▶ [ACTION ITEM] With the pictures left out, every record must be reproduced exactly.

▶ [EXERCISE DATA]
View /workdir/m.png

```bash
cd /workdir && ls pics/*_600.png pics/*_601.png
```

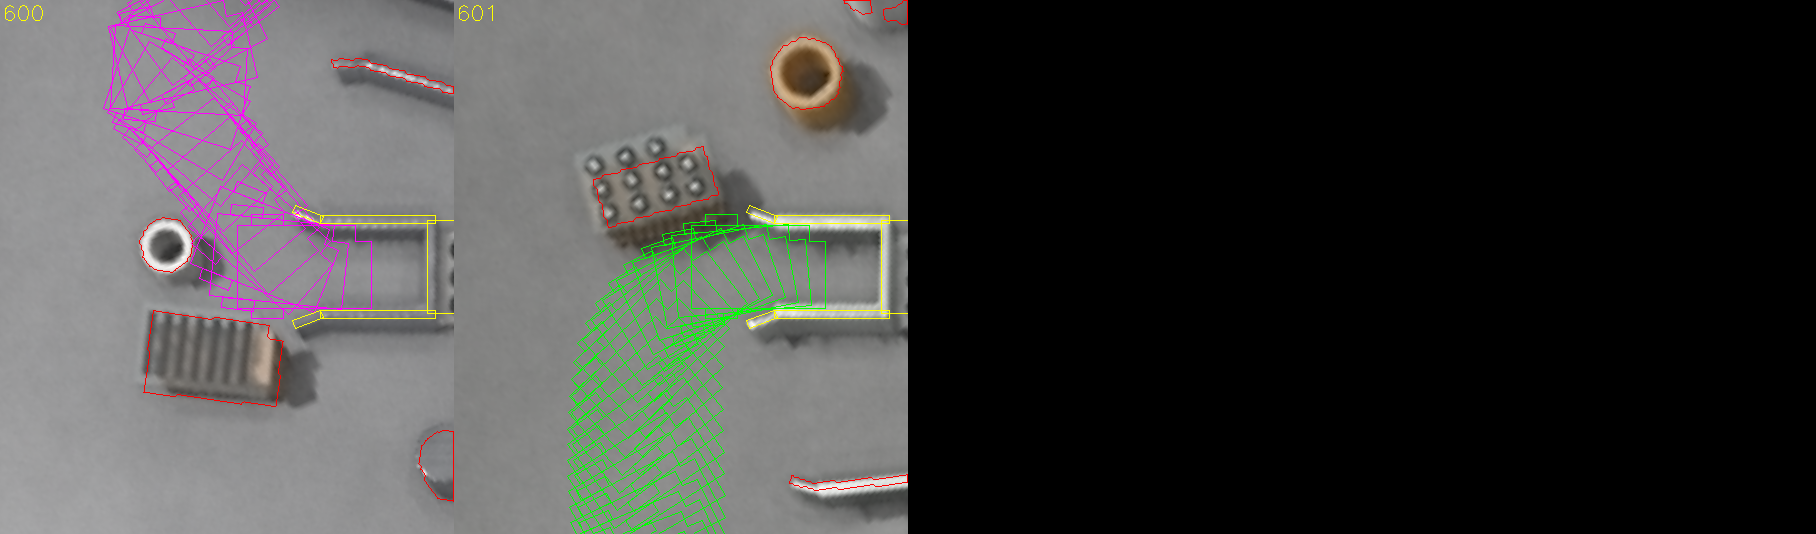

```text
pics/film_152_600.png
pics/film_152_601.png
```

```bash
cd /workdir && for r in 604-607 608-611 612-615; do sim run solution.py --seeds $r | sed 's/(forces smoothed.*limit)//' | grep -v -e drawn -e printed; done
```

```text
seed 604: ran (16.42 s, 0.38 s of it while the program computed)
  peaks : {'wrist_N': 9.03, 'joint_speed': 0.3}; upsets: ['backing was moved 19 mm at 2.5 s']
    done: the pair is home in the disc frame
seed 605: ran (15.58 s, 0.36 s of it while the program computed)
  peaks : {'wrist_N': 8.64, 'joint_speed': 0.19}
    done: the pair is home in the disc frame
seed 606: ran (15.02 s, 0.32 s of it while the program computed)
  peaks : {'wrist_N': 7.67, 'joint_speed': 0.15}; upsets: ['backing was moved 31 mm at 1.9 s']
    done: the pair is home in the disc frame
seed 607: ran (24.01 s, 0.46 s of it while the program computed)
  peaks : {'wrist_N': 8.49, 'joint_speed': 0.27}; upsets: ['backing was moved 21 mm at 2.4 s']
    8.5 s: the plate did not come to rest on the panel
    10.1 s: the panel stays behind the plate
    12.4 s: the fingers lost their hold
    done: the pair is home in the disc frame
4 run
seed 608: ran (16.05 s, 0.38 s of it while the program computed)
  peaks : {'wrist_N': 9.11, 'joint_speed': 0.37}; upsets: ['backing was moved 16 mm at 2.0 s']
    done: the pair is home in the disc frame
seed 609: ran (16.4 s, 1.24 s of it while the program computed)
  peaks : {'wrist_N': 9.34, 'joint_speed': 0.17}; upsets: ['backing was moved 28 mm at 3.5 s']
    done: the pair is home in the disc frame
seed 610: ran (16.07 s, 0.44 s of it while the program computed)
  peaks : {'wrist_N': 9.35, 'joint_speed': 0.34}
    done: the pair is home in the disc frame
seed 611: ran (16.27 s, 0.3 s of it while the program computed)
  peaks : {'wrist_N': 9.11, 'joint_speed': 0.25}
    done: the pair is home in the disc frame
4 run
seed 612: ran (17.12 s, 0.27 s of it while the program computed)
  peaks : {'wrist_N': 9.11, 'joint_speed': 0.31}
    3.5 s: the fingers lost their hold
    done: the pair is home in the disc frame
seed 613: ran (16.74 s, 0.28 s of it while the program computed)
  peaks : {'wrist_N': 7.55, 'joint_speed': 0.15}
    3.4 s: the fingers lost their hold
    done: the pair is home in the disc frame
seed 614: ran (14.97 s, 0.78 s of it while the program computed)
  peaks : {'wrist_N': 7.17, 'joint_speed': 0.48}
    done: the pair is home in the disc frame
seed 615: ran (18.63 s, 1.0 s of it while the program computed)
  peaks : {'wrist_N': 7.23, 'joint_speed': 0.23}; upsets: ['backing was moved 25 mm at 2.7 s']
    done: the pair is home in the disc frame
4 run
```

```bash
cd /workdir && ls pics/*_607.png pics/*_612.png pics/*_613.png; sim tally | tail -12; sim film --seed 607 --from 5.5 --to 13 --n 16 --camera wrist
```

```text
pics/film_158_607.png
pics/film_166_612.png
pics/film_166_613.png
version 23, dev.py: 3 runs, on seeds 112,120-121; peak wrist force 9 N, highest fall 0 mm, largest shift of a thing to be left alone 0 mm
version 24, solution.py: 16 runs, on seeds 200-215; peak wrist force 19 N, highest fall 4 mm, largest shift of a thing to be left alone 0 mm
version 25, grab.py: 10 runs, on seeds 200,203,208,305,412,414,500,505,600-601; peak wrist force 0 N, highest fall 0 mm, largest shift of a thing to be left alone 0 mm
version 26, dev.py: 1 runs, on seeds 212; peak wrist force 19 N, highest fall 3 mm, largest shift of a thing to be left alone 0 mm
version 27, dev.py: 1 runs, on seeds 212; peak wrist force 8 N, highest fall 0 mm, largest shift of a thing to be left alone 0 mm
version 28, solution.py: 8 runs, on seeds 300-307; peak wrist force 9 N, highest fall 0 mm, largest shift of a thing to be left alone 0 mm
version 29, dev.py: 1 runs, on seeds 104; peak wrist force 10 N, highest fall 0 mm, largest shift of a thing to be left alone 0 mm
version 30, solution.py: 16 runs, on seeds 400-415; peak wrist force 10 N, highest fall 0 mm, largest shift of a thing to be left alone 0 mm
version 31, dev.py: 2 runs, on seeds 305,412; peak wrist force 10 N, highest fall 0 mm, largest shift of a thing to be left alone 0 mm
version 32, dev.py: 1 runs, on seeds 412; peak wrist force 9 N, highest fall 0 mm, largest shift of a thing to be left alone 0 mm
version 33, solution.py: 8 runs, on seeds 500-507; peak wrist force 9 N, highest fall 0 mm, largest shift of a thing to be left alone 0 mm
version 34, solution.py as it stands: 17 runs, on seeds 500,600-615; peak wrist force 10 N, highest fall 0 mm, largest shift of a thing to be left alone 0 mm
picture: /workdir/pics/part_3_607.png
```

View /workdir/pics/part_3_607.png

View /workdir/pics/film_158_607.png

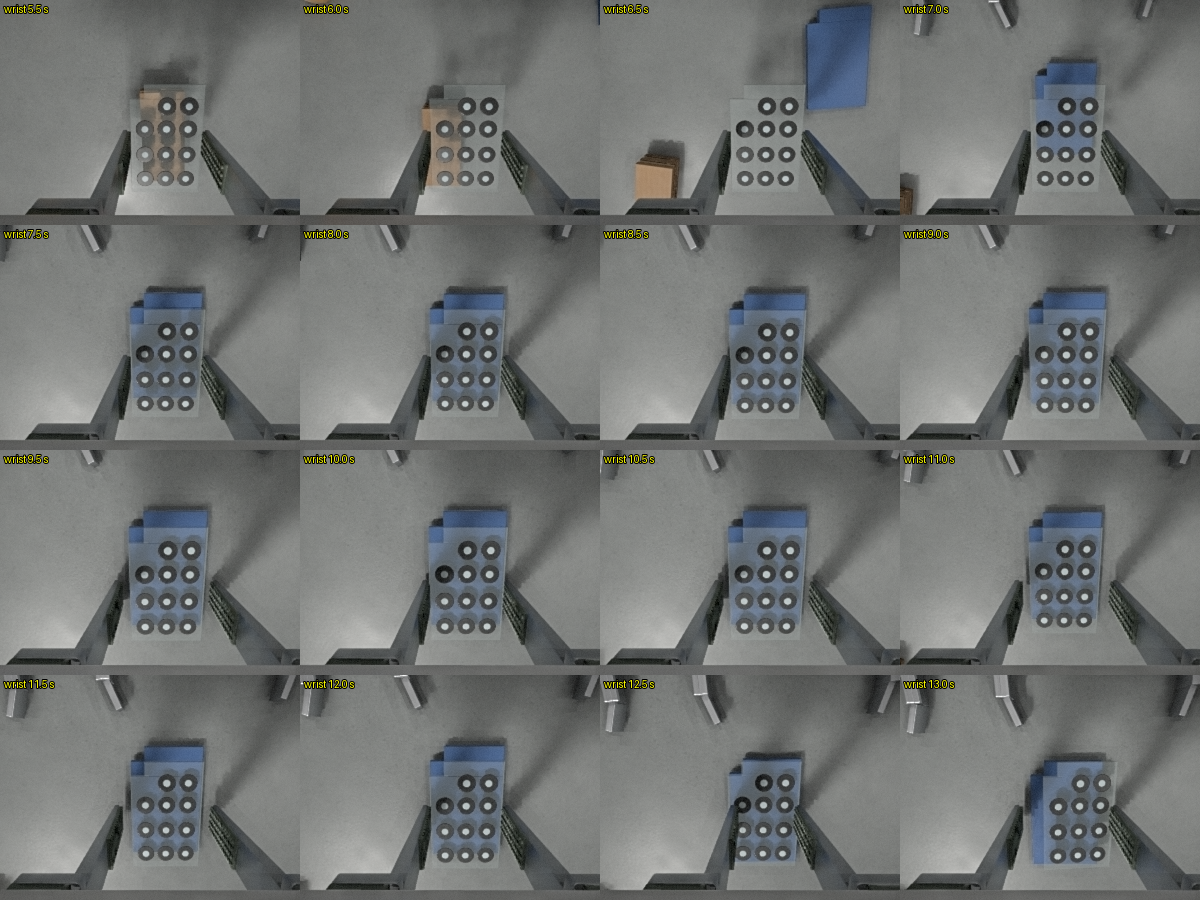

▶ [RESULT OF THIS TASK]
View /workdir/m.png

```bash
cd /workdir && ls pics/*_600.png pics/*_601.png
```


```text
pics/film_152_600.png
pics/film_152_601.png
```

```bash
cd /workdir && for r in 604-607 608-611 612-615; do sim run solution.py --seeds $r | sed 's/(forces smoothed.*limit)//' | grep -v -e drawn -e printed; done
```

```text
seed 604: ran (16.42 s, 0.38 s of it while the program computed)
  peaks : {'wrist_N': 9.03, 'joint_speed': 0.3}; upsets: ['backing was moved 19 mm at 2.5 s']
    done: the pair is home in the disc frame
seed 605: ran (15.58 s, 0.36 s of it while the program computed)
  peaks : {'wrist_N': 8.64, 'joint_speed': 0.19}
    done: the pair is home in the disc frame
seed 606: ran (15.02 s, 0.32 s of it while the program computed)
  peaks : {'wrist_N': 7.67, 'joint_speed': 0.15}; upsets: ['backing was moved 31 mm at 1.9 s']
    done: the pair is home in the disc frame
seed 607: ran (24.01 s, 0.46 s of it while the program computed)
  peaks : {'wrist_N': 8.49, 'joint_speed': 0.27}; upsets: ['backing was moved 21 mm at 2.4 s']
    8.5 s: the plate did not come to rest on the panel
    10.1 s: the panel stays behind the plate
    12.4 s: the fingers lost their hold
    done: the pair is home in the disc frame
4 run
seed 608: ran (16.05 s, 0.38 s of it while the program computed)
  peaks : {'wrist_N': 9.11, 'joint_speed': 0.37}; upsets: ['backing was moved 16 mm at 2.0 s']
    done: the pair is home in the disc frame
seed 609: ran (16.4 s, 1.24 s of it while the program computed)
  peaks : {'wrist_N': 9.34, 'joint_speed': 0.17}; upsets: ['backing was moved 28 mm at 3.5 s']
    done: the pair is home in the disc frame
seed 610: ran (16.07 s, 0.44 s of it while the program computed)
  peaks : {'wrist_N': 9.35, 'joint_speed': 0.34}
    done: the pair is home in the disc frame
seed 611: ran (16.27 s, 0.3 s of it while the program computed)
  peaks : {'wrist_N': 9.11, 'joint_speed': 0.25}
    done: the pair is home in the disc frame
4 run
seed 612: ran (17.12 s, 0.27 s of it while the program computed)
  peaks : {'wrist_N': 9.11, 'joint_speed': 0.31}
    3.5 s: the fingers lost their hold
    done: the pair is home in the disc frame
seed 613: ran (16.74 s, 0.28 s of it while the program computed)
  peaks : {'wrist_N': 7.55, 'joint_speed': 0.15}
    3.4 s: the fingers lost their hold
    done: the pair is home in the disc frame
seed 614: ran (14.97 s, 0.78 s of it while the program computed)
  peaks : {'wrist_N': 7.17, 'joint_speed': 0.48}
    done: the pair is home in the disc frame
seed 615: ran (18.63 s, 1.0 s of it while the program computed)
  peaks : {'wrist_N': 7.23, 'joint_speed': 0.23}; upsets: ['backing was moved 25 mm at 2.7 s']
    done: the pair is home in the disc frame
4 run
```

```bash
cd /workdir && ls pics/*_607.png pics/*_612.png pics/*_613.png; sim tally | tail -12; sim film --seed 607 --from 5.5 --to 13 --n 16 --camera wrist
```

```text
pics/film_158_607.png
pics/film_166_612.png
pics/film_166_613.png
version 23, dev.py: 3 runs, on seeds 112,120-121; peak wrist force 9 N, highest fall 0 mm, largest shift of a thing to be left alone 0 mm
version 24, solution.py: 16 runs, on seeds 200-215; peak wrist force 19 N, highest fall 4 mm, largest shift of a thing to be left alone 0 mm
version 25, grab.py: 10 runs, on seeds 200,203,208,305,412,414,500,505,600-601; peak wrist force 0 N, highest fall 0 mm, largest shift of a thing to be left alone 0 mm
version 26, dev.py: 1 runs, on seeds 212; peak wrist force 19 N, highest fall 3 mm, largest shift of a thing to be left alone 0 mm
version 27, dev.py: 1 runs, on seeds 212; peak wrist force 8 N, highest fall 0 mm, largest shift of a thing to be left alone 0 mm
version 28, solution.py: 8 runs, on seeds 300-307; peak wrist force 9 N, highest fall 0 mm, largest shift of a thing to be left alone 0 mm
version 29, dev.py: 1 runs, on seeds 104; peak wrist force 10 N, highest fall 0 mm, largest shift of a thing to be left alone 0 mm
version 30, solution.py: 16 runs, on seeds 400-415; peak wrist force 10 N, highest fall 0 mm, largest shift of a thing to be left alone 0 mm
version 31, dev.py: 2 runs, on seeds 305,412; peak wrist force 10 N, highest fall 0 mm, largest shift of a thing to be left alone 0 mm
version 32, dev.py: 1 runs, on seeds 412; peak wrist force 9 N, highest fall 0 mm, largest shift of a thing to be left alone 0 mm
version 33, solution.py: 8 runs, on seeds 500-507; peak wrist force 9 N, highest fall 0 mm, largest shift of a thing to be left alone 0 mm
version 34, solution.py as it stands: 17 runs, on seeds 500,600-615; peak wrist force 10 N, highest fall 0 mm, largest shift of a thing to be left alone 0 mm
picture: /workdir/pics/part_3_607.png
```

View /workdir/pics/part_3_607.png

View /workdir/pics/film_158_607.png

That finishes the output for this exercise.